Photo by Bruno van der Kraan

Classic spiritual texts from the world’s religions describe the experience and effects of spiritual enlightenment in such startlingly similar ways that they leave no doubt that the same underlying experience is being described in all this literature, despite the great differences between the religions from which these texts come.

More or less all of them emphasize that spiritual enlightenment is a state of oneness in which the barriers that we usually experience between ourselves, other beings, and the divine collapse. All religions teach that the divine is the only thing that truly exists, and that our seemingly separate existence is really just an illusion or at most a provisional state. Spiritual enlightenment is the direct realization of the truth of those teachings.

For example, the Christian saint Teresa of Avila describes “spiritual marriage” with God in the following way:

But here it is like rain falling from the heavens into a river or a spring; there is nothing but water there and it is impossible to divide or separate the water belonging to the river from that which fell from the heavens. Or it is as if a tiny streamlet enters the sea, from which it will find no way of separating itself, or as if in a room there were two large windows through which the light streamed in: it enters in different places but it all becomes one.[1]

Another famous Christian mystic and saint, Hildegard of Bingen, relates her own experience of spiritual enlightenment in the voice of the Holy Spirit, which took her over and nullified her separate “ego,” one could say:

I am that supreme and fiery force that sends forth all the sparks of life. Death hath no part in me, yet do I allot it, wherefore I am girt about with wisdom as with wings. I am that living and fiery essence of the divine substance that flows in the beauty of the fields. I shine in the water, I burn in the sun and the moon and the stars. Mine is that mysterious force of the invisible wind. I sustain the breath of all living. I breathe in the verdure, and in the flowers, and when the waters flow like living things, it is I. I found those columns that support the whole earth… I am the force that lies hid in the winds, from me they take their source, and as a man may move because he breathes, so doth a fire burn but by my blast. All these live because I am in them and am of their life. I am wisdom. Mine is the blast of the thundered word by which all things were made. I permeate all things that they may not die. I am life.[2]
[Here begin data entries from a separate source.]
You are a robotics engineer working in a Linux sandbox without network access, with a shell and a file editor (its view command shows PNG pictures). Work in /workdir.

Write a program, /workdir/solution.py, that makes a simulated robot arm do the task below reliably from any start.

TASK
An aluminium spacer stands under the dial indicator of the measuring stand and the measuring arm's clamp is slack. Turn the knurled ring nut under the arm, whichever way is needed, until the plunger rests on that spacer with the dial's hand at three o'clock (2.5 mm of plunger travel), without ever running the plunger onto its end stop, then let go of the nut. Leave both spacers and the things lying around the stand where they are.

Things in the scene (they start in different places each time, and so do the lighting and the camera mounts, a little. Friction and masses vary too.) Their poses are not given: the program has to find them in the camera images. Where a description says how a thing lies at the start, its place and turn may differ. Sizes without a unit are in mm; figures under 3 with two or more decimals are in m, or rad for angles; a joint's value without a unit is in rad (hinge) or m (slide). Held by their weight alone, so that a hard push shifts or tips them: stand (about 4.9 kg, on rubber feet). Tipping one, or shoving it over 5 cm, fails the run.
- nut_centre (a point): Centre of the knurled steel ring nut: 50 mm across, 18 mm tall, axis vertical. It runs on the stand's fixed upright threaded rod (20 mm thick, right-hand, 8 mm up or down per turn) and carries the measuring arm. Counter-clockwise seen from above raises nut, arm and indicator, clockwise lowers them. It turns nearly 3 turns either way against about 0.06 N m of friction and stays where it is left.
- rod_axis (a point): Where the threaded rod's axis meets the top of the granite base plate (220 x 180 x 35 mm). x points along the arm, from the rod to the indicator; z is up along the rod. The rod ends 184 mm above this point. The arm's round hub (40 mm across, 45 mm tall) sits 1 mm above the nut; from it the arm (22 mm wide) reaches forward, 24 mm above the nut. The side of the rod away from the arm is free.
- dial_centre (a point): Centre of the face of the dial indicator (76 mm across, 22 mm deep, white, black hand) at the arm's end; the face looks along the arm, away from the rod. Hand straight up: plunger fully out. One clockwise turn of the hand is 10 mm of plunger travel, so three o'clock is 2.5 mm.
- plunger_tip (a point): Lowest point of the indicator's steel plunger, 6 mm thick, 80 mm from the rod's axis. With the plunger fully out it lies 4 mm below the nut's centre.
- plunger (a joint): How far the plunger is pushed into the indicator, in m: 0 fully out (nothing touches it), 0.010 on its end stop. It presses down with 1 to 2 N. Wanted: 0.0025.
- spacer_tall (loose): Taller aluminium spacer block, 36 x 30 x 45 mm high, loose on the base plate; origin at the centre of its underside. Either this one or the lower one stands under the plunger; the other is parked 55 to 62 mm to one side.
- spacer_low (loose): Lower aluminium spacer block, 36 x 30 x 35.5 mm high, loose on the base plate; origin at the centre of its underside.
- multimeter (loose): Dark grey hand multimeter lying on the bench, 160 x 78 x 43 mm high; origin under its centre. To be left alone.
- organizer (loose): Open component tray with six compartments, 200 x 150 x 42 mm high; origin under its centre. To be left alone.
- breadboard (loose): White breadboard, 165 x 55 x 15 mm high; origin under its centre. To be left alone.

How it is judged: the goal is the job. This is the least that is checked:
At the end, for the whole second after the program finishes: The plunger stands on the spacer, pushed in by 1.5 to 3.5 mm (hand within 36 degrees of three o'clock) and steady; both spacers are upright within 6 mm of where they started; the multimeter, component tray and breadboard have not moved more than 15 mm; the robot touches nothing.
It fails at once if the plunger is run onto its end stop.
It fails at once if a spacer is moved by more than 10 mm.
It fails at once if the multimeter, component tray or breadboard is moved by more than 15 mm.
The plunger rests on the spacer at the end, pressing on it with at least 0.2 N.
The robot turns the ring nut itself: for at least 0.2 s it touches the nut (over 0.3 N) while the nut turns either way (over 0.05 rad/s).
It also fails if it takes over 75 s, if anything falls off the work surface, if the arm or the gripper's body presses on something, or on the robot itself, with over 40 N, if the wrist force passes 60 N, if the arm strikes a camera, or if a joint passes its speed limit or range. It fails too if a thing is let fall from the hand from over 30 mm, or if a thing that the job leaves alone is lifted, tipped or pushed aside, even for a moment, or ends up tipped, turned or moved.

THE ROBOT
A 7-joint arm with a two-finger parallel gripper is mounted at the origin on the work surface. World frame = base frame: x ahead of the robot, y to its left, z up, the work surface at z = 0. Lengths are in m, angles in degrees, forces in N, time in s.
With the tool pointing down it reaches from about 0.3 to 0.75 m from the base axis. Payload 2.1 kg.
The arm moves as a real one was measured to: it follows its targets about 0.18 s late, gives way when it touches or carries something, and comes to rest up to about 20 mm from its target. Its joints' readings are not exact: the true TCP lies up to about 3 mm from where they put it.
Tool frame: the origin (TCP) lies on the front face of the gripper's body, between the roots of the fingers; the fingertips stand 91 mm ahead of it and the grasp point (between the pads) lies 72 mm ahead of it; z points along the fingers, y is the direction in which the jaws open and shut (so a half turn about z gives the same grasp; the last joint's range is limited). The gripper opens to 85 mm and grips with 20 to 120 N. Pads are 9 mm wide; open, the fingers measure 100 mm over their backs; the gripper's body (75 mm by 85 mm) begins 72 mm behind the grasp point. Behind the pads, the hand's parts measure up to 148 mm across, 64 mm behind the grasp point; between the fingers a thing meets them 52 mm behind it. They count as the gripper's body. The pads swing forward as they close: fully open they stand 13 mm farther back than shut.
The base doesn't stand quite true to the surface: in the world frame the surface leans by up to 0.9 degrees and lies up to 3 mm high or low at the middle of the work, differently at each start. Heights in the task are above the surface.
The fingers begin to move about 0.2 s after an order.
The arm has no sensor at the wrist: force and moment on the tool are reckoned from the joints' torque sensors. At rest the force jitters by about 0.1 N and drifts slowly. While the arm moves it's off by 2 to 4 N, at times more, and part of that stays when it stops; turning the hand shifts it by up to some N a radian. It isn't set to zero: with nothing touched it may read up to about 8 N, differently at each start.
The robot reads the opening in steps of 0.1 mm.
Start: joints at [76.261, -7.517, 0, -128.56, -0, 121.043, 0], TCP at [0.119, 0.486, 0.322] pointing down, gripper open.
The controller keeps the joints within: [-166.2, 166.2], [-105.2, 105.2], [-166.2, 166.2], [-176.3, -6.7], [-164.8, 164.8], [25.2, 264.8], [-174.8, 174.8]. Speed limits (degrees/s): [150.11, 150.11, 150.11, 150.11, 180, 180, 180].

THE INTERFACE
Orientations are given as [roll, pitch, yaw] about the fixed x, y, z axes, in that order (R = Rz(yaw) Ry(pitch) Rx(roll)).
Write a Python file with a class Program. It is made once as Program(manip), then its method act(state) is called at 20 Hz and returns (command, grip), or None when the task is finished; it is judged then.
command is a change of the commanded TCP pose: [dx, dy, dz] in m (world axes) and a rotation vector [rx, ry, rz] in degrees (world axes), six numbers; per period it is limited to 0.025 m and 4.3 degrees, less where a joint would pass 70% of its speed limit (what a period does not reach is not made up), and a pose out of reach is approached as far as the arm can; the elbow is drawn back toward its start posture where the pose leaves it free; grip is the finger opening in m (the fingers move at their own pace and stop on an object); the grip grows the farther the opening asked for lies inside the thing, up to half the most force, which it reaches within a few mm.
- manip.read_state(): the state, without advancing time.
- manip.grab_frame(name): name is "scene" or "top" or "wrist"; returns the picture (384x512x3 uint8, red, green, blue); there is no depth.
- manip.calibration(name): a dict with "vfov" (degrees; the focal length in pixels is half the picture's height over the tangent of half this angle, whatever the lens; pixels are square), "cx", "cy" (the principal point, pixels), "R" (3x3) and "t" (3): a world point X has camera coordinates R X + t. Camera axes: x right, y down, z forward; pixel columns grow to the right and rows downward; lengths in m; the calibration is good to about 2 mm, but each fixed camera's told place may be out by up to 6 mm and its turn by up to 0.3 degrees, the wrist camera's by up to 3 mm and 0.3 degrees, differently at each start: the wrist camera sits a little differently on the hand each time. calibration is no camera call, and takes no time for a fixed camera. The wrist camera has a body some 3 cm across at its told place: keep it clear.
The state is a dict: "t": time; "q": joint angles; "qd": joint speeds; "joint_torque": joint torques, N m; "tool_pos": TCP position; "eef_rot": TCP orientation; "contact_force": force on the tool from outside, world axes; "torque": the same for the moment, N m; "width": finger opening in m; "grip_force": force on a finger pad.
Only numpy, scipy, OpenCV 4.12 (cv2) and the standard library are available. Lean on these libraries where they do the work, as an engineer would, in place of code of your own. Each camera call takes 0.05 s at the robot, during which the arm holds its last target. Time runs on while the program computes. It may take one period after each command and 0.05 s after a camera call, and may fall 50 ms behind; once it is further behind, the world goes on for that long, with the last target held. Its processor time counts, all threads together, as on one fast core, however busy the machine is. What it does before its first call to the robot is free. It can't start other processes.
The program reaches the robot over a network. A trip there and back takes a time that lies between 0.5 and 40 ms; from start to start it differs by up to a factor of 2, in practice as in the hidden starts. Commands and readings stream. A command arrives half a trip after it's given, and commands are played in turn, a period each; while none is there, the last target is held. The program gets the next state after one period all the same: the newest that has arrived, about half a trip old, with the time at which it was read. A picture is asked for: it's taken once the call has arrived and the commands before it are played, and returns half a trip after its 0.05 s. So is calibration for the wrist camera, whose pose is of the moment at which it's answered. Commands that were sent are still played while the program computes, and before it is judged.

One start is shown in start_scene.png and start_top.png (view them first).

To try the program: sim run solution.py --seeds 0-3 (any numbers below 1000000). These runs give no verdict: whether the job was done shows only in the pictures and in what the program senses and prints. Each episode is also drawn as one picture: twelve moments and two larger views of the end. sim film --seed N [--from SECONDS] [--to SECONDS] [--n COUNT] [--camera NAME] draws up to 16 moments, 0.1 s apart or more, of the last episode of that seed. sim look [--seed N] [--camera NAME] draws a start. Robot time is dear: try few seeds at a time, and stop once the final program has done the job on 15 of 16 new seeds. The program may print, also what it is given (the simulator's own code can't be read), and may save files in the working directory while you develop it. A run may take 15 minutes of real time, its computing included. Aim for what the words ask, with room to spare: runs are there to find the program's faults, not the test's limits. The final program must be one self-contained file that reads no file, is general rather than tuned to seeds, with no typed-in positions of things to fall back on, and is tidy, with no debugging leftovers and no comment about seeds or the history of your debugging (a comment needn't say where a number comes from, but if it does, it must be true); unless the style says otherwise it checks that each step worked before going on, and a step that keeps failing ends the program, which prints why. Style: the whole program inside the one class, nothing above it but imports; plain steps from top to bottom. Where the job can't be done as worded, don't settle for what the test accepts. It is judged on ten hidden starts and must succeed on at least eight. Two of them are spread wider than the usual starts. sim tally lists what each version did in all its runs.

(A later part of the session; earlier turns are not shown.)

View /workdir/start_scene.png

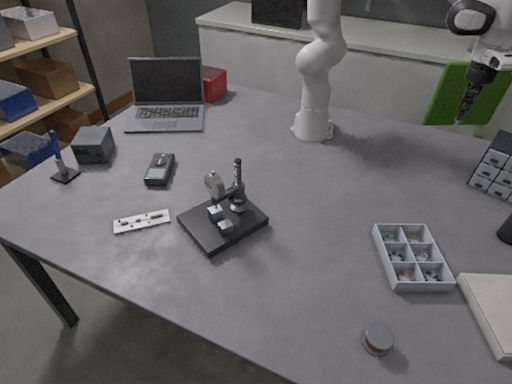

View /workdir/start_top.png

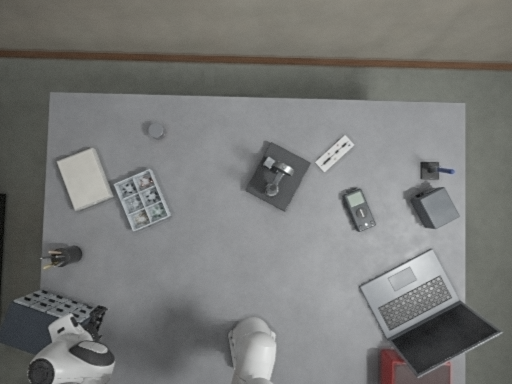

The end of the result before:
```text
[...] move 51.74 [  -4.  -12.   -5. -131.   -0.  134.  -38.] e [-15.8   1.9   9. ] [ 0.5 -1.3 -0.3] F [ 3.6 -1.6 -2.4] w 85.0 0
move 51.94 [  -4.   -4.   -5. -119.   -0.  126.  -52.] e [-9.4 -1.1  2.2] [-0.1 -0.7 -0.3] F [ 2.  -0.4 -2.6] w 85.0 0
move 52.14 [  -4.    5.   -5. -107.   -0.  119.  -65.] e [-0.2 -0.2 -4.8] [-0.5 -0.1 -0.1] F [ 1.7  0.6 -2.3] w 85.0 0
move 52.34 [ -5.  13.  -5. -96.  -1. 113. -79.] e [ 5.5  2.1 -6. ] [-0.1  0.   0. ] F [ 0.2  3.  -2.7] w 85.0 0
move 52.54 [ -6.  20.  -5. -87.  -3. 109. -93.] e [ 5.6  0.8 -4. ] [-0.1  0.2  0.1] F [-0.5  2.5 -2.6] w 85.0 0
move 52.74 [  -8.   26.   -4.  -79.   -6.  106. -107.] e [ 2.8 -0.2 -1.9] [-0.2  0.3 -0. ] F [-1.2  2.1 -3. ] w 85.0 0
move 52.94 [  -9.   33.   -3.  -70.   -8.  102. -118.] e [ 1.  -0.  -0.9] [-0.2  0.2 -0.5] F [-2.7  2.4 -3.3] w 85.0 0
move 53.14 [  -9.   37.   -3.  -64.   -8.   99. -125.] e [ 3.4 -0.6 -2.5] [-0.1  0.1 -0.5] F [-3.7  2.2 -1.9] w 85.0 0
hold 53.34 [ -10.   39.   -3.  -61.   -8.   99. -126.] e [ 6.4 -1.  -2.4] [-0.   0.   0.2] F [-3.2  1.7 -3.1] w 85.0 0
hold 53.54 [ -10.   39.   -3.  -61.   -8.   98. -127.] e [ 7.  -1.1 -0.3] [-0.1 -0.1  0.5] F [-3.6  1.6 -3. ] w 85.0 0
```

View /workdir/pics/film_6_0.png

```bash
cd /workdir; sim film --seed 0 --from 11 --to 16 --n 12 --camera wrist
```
Likewise, the Bhagavad Gita, one of the most revered texts in Hinduism, has the god Krishna say,

[T]he sage unites with me, thinking,
“Krishna is all that is.”[3]

Another one of Hinduism’s most important scriptures is a collection of poems known as the Upanishads, which are filled with discussions and descriptions of spiritual enlightenment. One of those poems, the Isha Upanishad, says:

Those who see all creatures in themselves
And themselves in all creatures know no fear.
Those who see all creatures in themselves
And themselves in all creatures know no grief.
How can the multiplicity of life
Delude the one who sees its unity?[4]

And Yunus Emre, one of the foremost Sufi (Islamic mystic) poets, describes his own experience of spiritual enlightenment:

But poor Yunus fills the earth and sky,
and under every stone hides a Moses.[5]

Classic spiritual texts from the world’s religions are also unanimous in describing enlightenment as a state of bliss – not just great pleasure, but a state in which the very distinction between “pleasure” and “pain” vanishes into something far beyond either. Nothing in our ordinary lives could possibly compare to it.

For example, another one of Hinduism’s Upanishads, the Shvetashvatara Upanishad, declares:

All your desires will be fulfilled in him
Who is One without a second.
Know him to be enshrined in your heart always.
Truly there is nothing more in life to know….
As a dusty mirror shines bright when cleansed,
So shine those who realize the Self,
Attain life’s goal, and pass beyond all sorrow.[6]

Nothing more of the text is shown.